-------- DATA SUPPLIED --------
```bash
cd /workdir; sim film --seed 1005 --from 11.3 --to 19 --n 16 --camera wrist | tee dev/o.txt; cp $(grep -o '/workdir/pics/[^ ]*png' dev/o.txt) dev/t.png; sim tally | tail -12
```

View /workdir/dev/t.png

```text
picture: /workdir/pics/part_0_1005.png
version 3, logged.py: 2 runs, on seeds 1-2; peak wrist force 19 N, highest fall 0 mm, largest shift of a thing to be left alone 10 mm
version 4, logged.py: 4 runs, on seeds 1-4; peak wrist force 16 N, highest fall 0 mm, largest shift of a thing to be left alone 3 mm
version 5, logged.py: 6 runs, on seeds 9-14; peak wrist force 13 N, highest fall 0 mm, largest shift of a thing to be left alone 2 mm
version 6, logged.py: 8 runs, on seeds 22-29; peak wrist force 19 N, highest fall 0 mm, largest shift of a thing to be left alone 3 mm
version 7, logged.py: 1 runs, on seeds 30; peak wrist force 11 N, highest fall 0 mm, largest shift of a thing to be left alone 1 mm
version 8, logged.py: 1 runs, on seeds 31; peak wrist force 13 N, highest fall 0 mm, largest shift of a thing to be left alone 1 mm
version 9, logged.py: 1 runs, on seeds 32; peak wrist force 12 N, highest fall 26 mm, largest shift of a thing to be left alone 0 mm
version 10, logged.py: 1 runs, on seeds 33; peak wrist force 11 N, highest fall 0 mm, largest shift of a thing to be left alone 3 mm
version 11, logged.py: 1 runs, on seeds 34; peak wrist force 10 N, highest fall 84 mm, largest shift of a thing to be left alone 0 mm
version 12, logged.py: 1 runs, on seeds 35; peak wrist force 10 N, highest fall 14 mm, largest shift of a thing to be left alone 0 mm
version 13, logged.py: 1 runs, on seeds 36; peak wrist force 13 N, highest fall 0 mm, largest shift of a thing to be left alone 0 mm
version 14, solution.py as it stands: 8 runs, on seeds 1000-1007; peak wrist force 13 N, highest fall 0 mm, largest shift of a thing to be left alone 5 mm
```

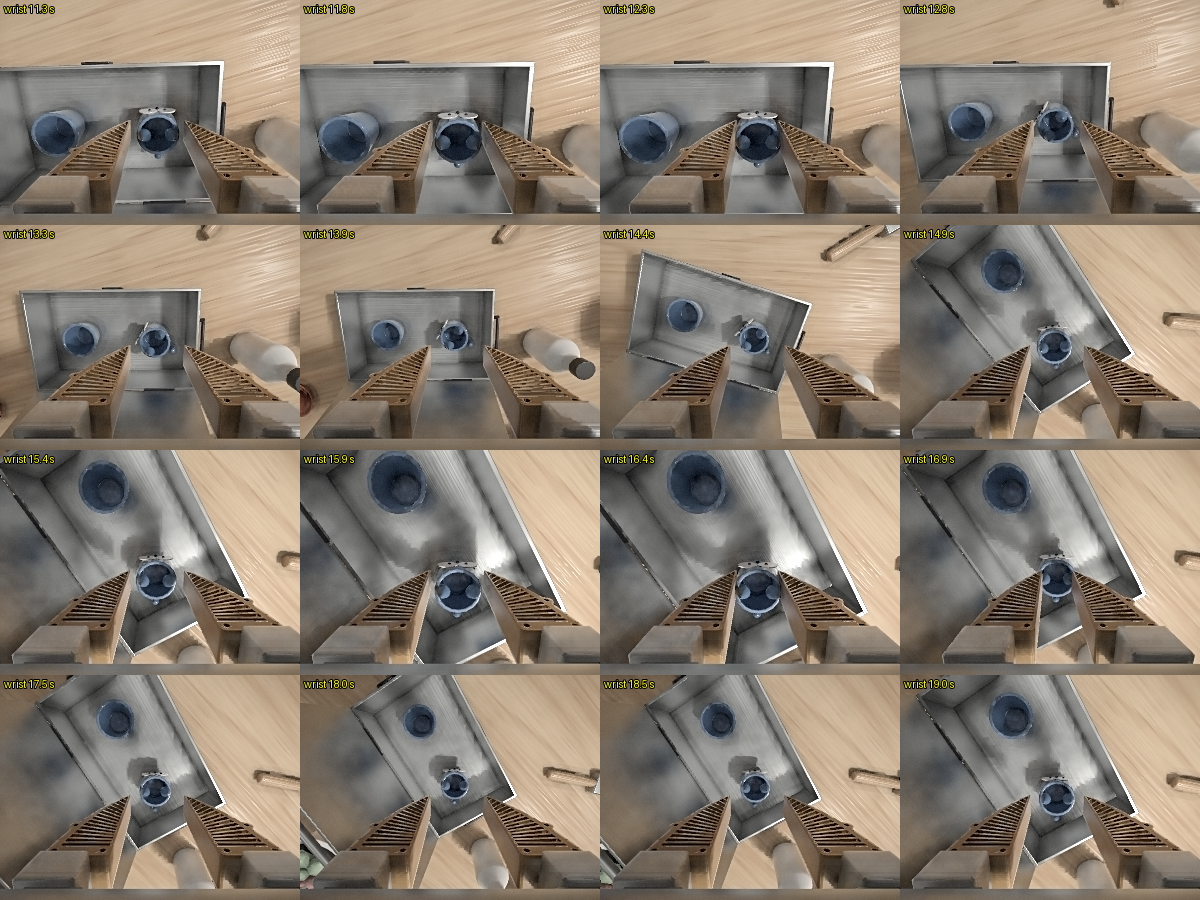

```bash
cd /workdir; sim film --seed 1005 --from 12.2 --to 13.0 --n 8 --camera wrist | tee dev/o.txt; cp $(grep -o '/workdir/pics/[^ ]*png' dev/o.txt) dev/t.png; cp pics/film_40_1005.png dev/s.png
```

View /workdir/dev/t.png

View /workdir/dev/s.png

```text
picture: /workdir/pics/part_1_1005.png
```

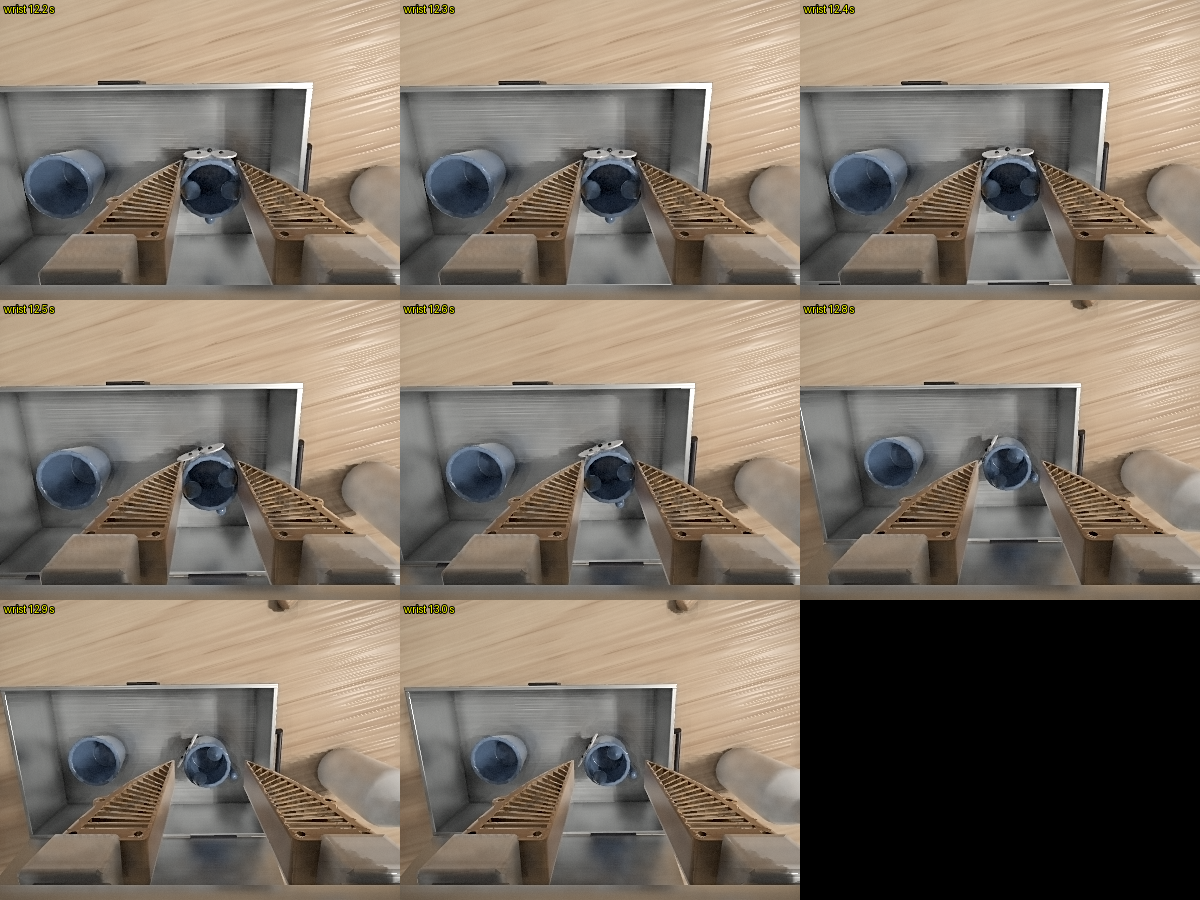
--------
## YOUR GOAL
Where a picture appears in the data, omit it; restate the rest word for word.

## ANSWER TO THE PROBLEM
```bash
cd /workdir; sim film --seed 1005 --from 11.3 --to 19 --n 16 --camera wrist | tee dev/o.txt; cp $(grep -o '/workdir/pics/[^ ]*png' dev/o.txt) dev/t.png; sim tally | tail -12
```

View /workdir/dev/t.png

```text
picture: /workdir/pics/part_0_1005.png
version 3, logged.py: 2 runs, on seeds 1-2; peak wrist force 19 N, highest fall 0 mm, largest shift of a thing to be left alone 10 mm
version 4, logged.py: 4 runs, on seeds 1-4; peak wrist force 16 N, highest fall 0 mm, largest shift of a thing to be left alone 3 mm
version 5, logged.py: 6 runs, on seeds 9-14; peak wrist force 13 N, highest fall 0 mm, largest shift of a thing to be left alone 2 mm
version 6, logged.py: 8 runs, on seeds 22-29; peak wrist force 19 N, highest fall 0 mm, largest shift of a thing to be left alone 3 mm
version 7, logged.py: 1 runs, on seeds 30; peak wrist force 11 N, highest fall 0 mm, largest shift of a thing to be left alone 1 mm
version 8, logged.py: 1 runs, on seeds 31; peak wrist force 13 N, highest fall 0 mm, largest shift of a thing to be left alone 1 mm
version 9, logged.py: 1 runs, on seeds 32; peak wrist force 12 N, highest fall 26 mm, largest shift of a thing to be left alone 0 mm
version 10, logged.py: 1 runs, on seeds 33; peak wrist force 11 N, highest fall 0 mm, largest shift of a thing to be left alone 3 mm
version 11, logged.py: 1 runs, on seeds 34; peak wrist force 10 N, highest fall 84 mm, largest shift of a thing to be left alone 0 mm
version 12, logged.py: 1 runs, on seeds 35; peak wrist force 10 N, highest fall 14 mm, largest shift of a thing to be left alone 0 mm
version 13, logged.py: 1 runs, on seeds 36; peak wrist force 13 N, highest fall 0 mm, largest shift of a thing to be left alone 0 mm
version 14, solution.py as it stands: 8 runs, on seeds 1000-1007; peak wrist force 13 N, highest fall 0 mm, largest shift of a thing to be left alone 5 mm
```


```bash
cd /workdir; sim film --seed 1005 --from 12.2 --to 13.0 --n 8 --camera wrist | tee dev/o.txt; cp $(grep -o '/workdir/pics/[^ ]*png' dev/o.txt) dev/t.png; cp pics/film_40_1005.png dev/s.png
```

View /workdir/dev/t.png

View /workdir/dev/s.png

```text
picture: /workdir/pics/part_1_1005.png
```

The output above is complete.